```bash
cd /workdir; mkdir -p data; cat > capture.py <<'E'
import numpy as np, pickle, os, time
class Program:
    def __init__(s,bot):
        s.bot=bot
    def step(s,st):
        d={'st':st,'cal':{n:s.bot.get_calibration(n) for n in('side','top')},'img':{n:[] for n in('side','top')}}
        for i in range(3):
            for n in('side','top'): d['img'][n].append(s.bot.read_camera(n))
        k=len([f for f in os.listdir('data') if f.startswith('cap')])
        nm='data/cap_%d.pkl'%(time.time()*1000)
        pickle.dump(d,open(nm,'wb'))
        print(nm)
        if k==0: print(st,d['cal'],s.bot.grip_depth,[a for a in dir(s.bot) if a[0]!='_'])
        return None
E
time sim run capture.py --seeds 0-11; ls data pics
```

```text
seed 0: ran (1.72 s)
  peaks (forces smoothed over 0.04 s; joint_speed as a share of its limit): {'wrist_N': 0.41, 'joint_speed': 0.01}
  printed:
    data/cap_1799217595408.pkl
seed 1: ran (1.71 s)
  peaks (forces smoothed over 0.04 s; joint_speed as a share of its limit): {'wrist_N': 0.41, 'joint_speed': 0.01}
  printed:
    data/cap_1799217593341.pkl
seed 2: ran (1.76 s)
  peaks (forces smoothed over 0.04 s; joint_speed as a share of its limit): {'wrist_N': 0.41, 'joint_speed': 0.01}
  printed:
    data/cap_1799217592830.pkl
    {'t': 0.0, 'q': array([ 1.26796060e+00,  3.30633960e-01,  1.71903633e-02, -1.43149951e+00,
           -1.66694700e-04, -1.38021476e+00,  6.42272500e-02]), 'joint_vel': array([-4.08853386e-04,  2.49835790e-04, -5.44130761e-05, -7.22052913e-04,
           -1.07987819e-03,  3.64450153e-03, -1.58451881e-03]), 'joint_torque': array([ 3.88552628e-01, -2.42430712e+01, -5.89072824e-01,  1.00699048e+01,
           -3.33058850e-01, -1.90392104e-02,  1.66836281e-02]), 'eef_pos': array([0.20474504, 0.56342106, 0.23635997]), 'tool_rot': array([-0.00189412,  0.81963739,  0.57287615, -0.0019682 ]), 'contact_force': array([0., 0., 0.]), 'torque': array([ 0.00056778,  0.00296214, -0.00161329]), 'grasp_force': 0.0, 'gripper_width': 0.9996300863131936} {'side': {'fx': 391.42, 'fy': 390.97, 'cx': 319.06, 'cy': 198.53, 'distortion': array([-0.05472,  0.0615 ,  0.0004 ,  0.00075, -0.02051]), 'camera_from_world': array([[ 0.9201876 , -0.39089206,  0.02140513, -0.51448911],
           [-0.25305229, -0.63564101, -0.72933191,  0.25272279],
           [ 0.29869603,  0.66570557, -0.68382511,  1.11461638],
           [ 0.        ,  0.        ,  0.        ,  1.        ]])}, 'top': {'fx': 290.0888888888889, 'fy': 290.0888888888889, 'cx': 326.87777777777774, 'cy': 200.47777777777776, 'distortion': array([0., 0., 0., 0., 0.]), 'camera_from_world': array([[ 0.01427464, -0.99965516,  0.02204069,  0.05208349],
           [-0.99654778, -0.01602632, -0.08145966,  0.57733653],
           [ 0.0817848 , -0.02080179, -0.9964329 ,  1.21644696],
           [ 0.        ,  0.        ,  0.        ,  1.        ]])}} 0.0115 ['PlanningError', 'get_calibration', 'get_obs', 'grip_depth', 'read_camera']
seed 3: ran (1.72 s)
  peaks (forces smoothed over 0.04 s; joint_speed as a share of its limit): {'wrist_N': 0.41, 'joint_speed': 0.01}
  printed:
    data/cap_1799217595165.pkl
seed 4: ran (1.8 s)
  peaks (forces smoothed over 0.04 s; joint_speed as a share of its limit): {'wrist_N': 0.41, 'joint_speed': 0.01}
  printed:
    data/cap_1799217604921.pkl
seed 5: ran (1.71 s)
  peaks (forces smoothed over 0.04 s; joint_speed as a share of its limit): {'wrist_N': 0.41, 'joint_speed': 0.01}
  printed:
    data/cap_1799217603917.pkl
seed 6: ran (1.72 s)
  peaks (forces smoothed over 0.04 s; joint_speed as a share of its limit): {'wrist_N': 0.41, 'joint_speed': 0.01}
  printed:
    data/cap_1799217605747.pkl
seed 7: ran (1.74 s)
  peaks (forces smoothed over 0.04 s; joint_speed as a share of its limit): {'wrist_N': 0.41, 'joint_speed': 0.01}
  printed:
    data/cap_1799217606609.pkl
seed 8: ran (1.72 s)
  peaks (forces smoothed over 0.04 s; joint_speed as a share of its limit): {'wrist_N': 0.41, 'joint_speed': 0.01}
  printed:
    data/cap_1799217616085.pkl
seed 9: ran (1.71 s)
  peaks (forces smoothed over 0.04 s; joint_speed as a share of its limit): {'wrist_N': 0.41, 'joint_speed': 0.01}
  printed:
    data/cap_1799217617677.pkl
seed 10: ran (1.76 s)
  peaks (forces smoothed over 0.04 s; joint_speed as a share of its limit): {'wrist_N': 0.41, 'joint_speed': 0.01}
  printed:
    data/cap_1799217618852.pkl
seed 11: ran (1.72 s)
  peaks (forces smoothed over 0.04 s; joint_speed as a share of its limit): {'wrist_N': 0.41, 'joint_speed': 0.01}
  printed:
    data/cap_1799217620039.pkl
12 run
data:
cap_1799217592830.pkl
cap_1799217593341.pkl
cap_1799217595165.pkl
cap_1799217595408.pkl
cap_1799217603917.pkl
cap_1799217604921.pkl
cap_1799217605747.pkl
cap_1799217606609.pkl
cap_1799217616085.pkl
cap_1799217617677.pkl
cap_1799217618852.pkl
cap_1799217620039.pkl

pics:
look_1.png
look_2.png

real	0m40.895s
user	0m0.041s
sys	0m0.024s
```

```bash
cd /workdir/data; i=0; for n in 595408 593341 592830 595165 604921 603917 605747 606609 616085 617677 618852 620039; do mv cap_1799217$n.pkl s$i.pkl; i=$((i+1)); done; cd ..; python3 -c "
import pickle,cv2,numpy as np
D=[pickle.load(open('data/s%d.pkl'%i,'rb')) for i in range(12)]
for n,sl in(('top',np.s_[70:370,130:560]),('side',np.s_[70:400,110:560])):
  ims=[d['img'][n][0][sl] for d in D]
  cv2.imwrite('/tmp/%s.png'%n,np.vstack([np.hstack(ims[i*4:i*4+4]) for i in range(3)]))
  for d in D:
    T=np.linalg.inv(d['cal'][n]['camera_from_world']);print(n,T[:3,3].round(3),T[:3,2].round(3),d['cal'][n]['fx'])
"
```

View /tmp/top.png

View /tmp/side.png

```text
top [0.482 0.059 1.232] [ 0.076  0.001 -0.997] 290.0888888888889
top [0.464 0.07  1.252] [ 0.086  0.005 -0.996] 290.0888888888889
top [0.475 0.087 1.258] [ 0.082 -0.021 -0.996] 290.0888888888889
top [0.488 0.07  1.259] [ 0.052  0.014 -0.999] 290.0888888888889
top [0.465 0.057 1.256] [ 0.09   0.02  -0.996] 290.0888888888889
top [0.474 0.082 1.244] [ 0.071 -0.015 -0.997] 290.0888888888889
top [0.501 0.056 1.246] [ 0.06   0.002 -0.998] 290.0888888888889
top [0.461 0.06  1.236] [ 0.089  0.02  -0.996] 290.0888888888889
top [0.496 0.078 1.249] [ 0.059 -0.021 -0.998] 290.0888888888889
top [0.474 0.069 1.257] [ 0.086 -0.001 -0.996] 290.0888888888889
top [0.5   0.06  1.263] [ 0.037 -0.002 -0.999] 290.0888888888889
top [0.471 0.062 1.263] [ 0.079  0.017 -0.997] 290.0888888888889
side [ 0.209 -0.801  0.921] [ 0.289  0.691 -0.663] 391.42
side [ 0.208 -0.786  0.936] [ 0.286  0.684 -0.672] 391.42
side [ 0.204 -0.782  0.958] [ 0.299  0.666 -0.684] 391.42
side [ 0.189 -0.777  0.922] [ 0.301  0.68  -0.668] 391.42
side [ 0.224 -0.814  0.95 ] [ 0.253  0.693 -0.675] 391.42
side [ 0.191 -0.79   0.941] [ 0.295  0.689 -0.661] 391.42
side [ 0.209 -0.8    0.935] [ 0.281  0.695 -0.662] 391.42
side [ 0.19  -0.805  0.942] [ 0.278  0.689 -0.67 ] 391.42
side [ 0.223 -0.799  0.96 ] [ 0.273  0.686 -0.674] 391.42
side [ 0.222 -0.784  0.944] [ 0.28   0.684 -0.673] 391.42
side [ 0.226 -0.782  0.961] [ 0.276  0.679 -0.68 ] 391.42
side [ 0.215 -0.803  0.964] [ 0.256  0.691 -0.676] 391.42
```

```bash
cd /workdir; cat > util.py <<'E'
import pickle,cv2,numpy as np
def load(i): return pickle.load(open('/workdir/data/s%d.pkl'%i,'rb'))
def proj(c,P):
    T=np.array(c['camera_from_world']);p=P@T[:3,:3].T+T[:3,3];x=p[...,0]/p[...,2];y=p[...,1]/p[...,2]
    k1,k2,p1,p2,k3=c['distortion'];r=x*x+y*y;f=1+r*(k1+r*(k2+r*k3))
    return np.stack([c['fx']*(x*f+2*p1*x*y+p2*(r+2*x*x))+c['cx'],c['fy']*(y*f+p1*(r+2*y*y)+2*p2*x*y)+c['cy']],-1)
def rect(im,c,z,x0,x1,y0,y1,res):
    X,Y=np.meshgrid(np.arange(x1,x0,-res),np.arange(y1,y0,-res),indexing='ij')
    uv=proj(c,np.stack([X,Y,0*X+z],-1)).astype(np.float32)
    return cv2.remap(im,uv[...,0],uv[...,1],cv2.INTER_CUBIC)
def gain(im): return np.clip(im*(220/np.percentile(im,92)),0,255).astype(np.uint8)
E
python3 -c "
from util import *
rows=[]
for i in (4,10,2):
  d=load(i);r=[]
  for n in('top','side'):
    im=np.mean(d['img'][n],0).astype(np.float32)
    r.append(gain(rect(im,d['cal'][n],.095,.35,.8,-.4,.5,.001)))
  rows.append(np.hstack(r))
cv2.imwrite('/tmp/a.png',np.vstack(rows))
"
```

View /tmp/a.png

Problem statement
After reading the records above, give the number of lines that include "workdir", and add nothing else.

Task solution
4